I had a little side project at the time to write a JavaScript interpreter in F# (as a cathartic tool in my transition from working on F# to working on JavaScript), and part of that was a fairly solid JavaScript (ES5) parser. I made some (surprisingly minor) modifications to the grammar to support the new constructs we were adding with Strada — mostly along the lines of this:
I hacked into the pretty-printer a way to emit the resulting ASTs as plain JavaScipt — but instead of throwing away the types, I converted them into into Closure Compiler comments. Now, there’s more or less no way to make this a robust process — but it was enough for the demo!
From there — you guessed it — we just invoked the Closure Compiler on the resulting code as a “type checker”. Closure Compiler had (and still has) a convenient hosted service on AppEngine, so we just POSTed the pretty-printed code to that service to get errors.
These were also the days of Silverlight (and Flash) still playing a meaningful role on the client side. And so to run the parser (implemented in F#), we hosted it as Silverlight inside the page — which reached out to find text/strada
scripts, parse them, send them to Closure and report the errors.
The result was that we could get live error reporting as we changed the contents of the <script>
tag inside the developer tools, giving the impression that there was just a background typechecker running. This managed to demo some key parts of the experience we were trying to enable — even though in practice the way were were showing it couldn’t possibly scale to even a single real user 😄.
Here’s one more of the code snippets we demoed. You can see a few more interesting differences from what became TypeScript here — double
as a type instead of number
(we imagined we might add int
as well — but that took us away from JavaScript semantics) and the I
prefix on interfaces as a C#-inspired convention — along with some things that stayed, like interfaces and the ability to seamlessly mix untyped object lookups with strongly typed classes.
A little over a year and a half after that first demo, we launched TypeScript. And in the 5 years since, TypeScript has become one of the fastest growing programming languages across the software industry.

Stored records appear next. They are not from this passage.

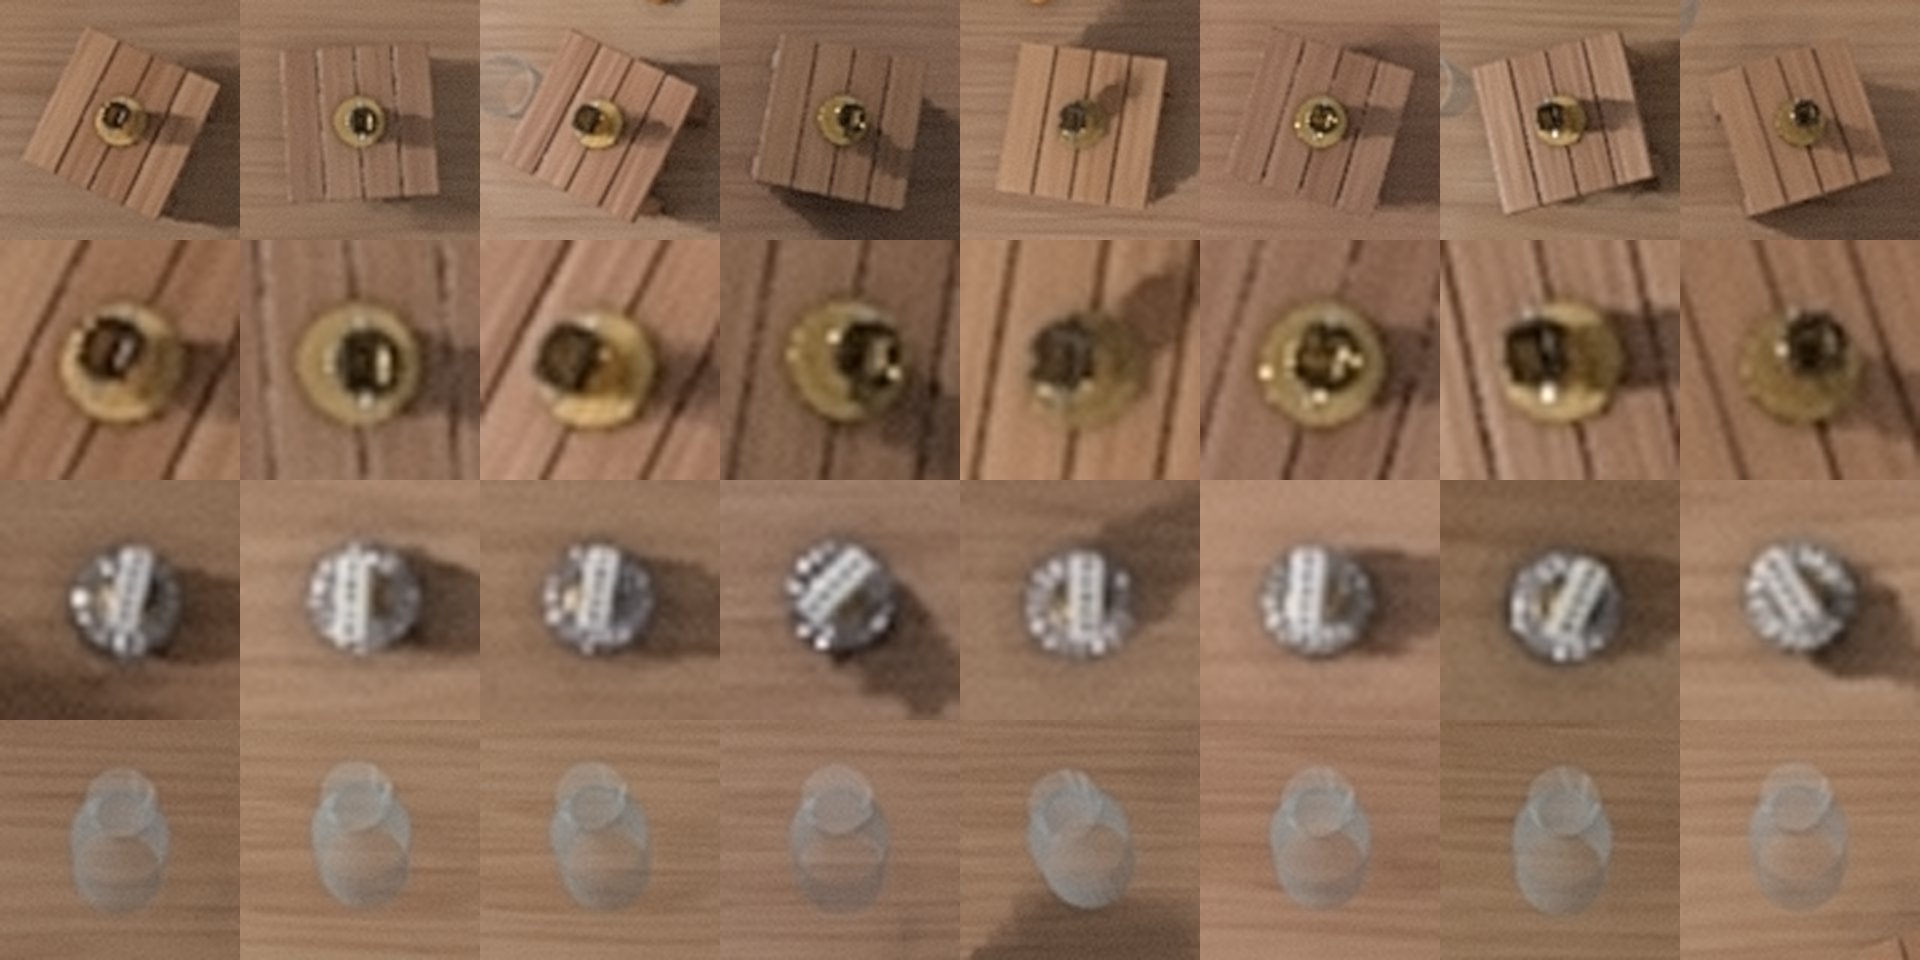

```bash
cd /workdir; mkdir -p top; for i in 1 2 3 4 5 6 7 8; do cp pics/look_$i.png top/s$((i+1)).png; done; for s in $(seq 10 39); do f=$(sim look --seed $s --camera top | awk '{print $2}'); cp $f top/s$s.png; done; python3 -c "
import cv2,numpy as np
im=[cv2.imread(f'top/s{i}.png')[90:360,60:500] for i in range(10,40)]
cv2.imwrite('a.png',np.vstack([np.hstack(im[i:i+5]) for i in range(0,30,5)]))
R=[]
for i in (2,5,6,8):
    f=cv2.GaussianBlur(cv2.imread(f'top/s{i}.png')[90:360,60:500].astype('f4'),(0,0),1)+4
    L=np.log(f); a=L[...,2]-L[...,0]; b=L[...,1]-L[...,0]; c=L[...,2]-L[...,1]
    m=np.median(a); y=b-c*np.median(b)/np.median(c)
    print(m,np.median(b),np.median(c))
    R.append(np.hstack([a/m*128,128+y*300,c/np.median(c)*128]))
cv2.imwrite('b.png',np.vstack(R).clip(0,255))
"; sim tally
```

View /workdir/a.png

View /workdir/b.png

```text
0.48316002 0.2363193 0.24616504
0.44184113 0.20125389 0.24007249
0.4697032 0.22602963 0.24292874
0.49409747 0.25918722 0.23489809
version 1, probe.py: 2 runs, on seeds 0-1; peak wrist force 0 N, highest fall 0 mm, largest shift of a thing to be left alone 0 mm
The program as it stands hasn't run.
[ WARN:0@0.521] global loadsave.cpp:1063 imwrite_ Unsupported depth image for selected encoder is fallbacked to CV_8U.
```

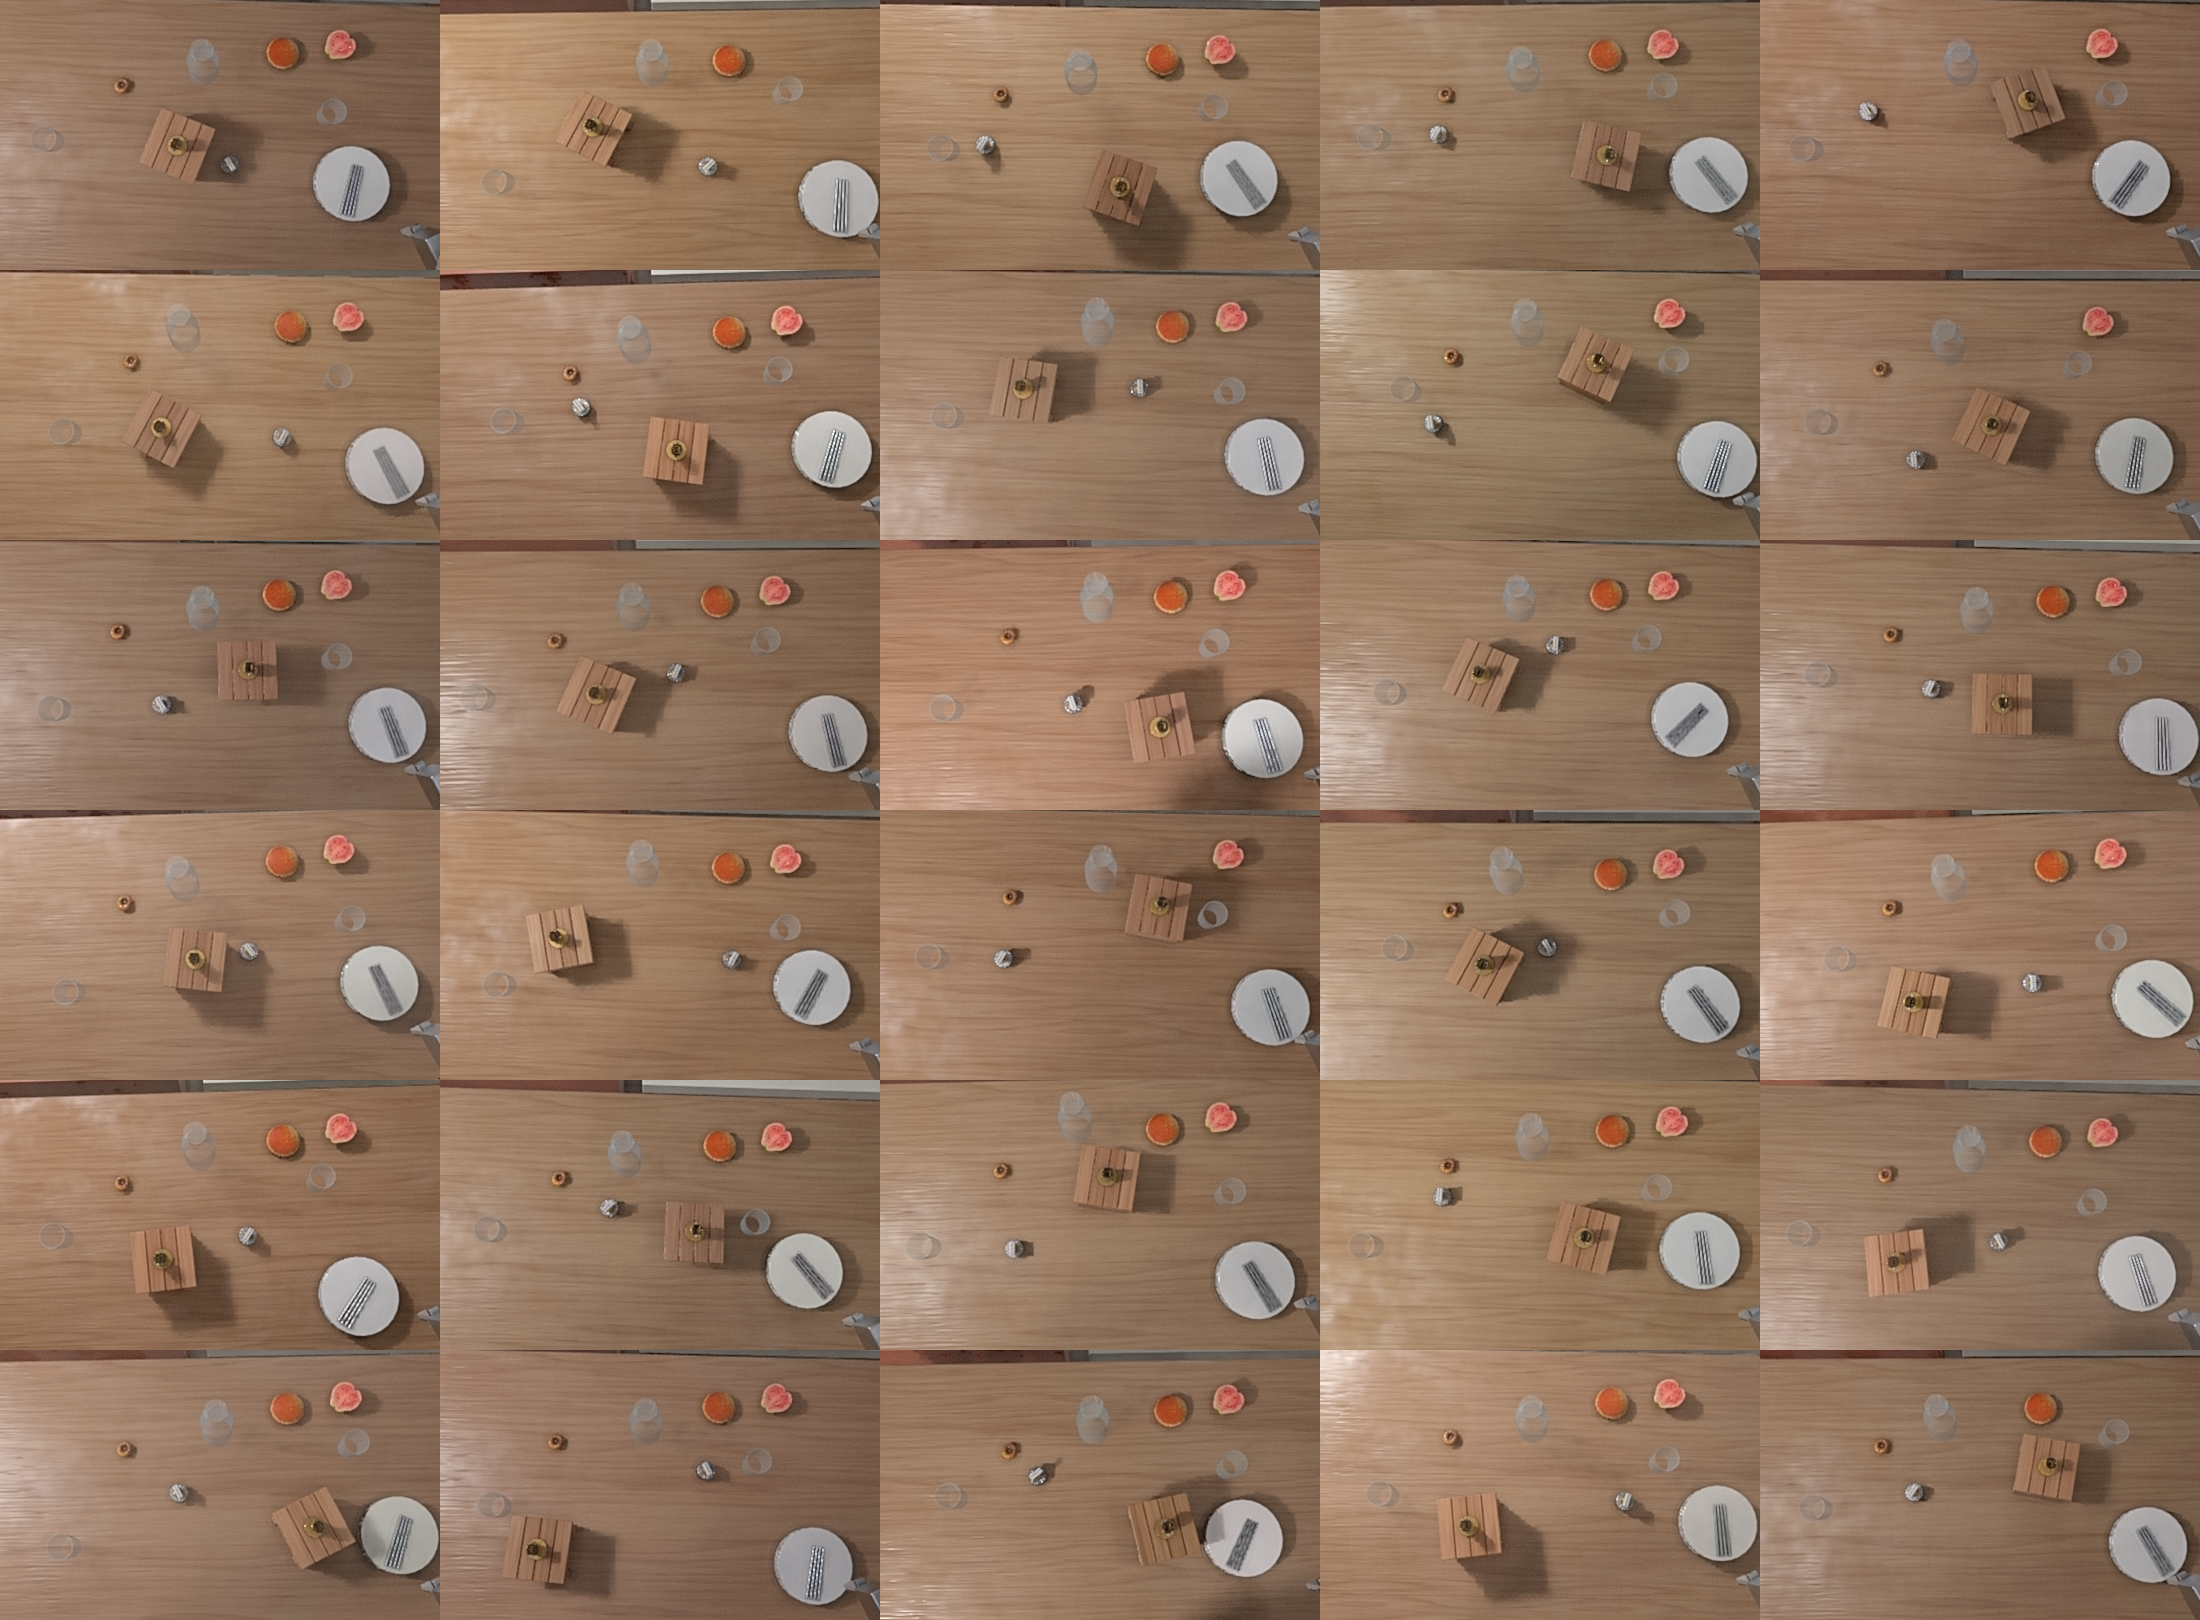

Watching now from the outside, I’m constantly impressed with the TypeScript team’s ability to both stay true to it’s roots of being a thin layer on top of JavaScript, while at the same time evolving to meet the challenges of being a typesystem that can in practice be productively used across almost any JavaScript codebase. As new frameworks and development styles have emerged in the JavaScript ecosystem, TypeScript has managed to evolve as well, while still staying focused and approachable.
Congrats to everyone on the team and in the TypeScript community for the incredible work making this happen!